Pandemi Covid-19, Ekonomi Meroket 7,07% & Prestasi Jokowi

Rem pertama yang ditarik Jokowi pada kuartal II tahun lalu membuat ekonomi langsung jatuh -5,3%. Indonesia akhirnya mengikuti beberapa negara lain yang sebelumnya sudah lebih dulu masuk di zona resesi.
Kuartal berikutnya, ekonomi Indonesia beranjak pulih meskipun masih kontraksi. Situasi ini berlanjut sampai pada kuartal I-2021. Patut dipahami, setiap kali rem dilepas dan gas ditekan maka yang terjadi adalah kenaikan kasus positif covid.

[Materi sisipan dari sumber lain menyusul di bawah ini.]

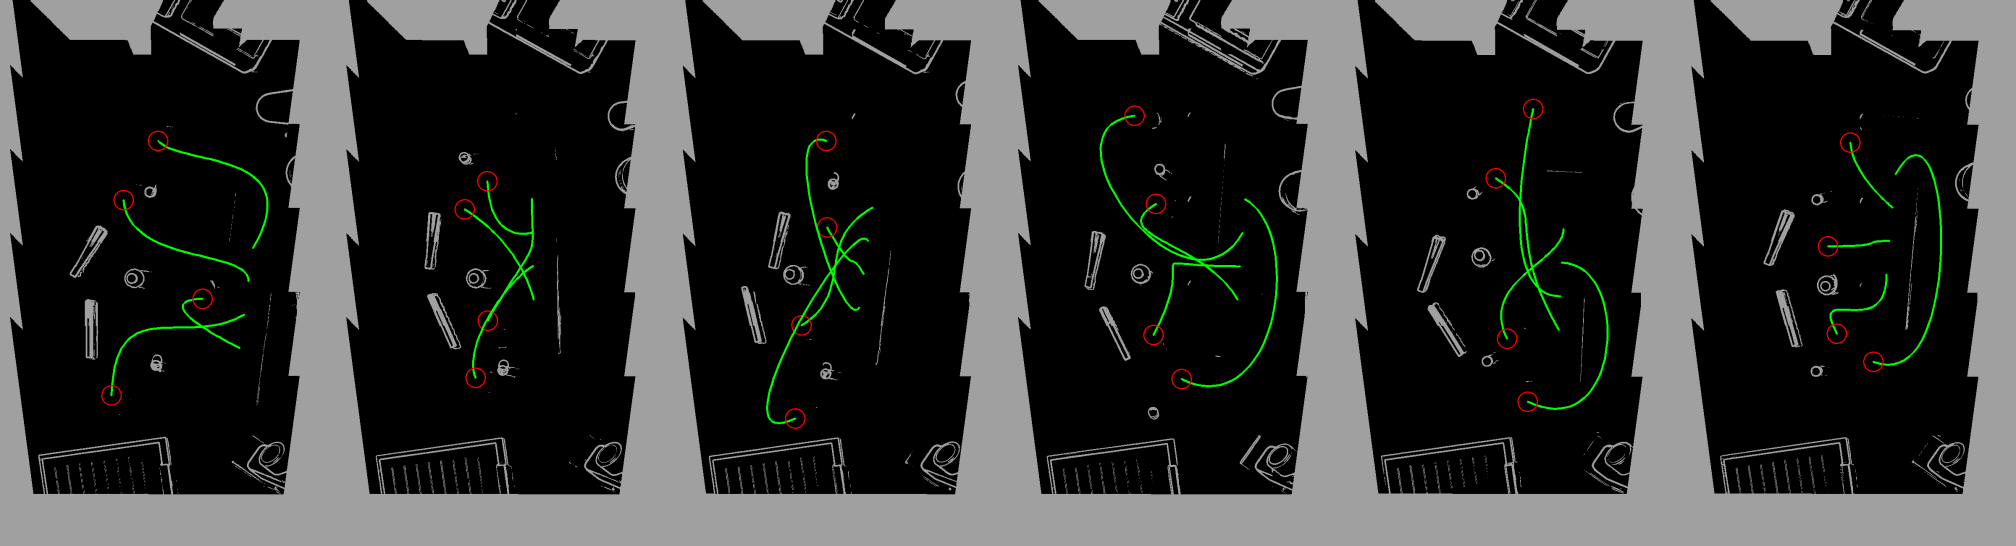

Akhirnya pada kuartal II-2021 Indonesia berhasil keluar dari jurang resesi. Badan Pusat Statistik (BPS) kemarin mengumumkan pertumbuhan ekonomi tanah air mencapai 7,07%. Ini bahkan tertinggi sejak kuartal IV-2004 silam.
Ada dua faktor utama yang membuat ekonomi Indonesia tumbuh tinggi. Pertama adalah basis yang rendah (low-base effect).
Pada kuartal II-2020 yang menjadi perbandingan, PDB Indonesia mengalami kontraksi (pertumbuhan negatif) lebih dari 5% yoy karena pandemi virus corona (Coronavirus Disease-2019/Covid-19). Jadi kalau ada perbaikan sedikit saja pasti ada pertumbuhan yang tinggi.
Kedua, memang ada perbaikan dari berbagai aktivitas ekonomi. Konsumsi rumah tangga yang tumbuh 5,93% dan LNPRT tumbuh 4,12%. Indikasi ini awalnya sudah terlihat seiring dengan peningkatan mobilitas masyarakat.
Selanjutnya belanja pemerintah tumbuh 8,06%, investasi/PMTB tumbuh 7,54%, ekspor tumbuh 31,78% dan impor tumbuh 31,22%.
Hanya saja patut dipahami, bahwa raihan ini belum menggambarkan kondisi normal, yaitu sebelum adanya pandemi covid.
"Perekonomian sudah ada perbaikan namun ini belum kembali pada pra covid. Jadi perbaikan sudah ada, sudah positif, tapi pencapaiannya belum sama seperti pada kondisi normal. Tapi secara teknis, kita sudah keluar dari resesi," jelas Kepala BPS Margo Yuwono.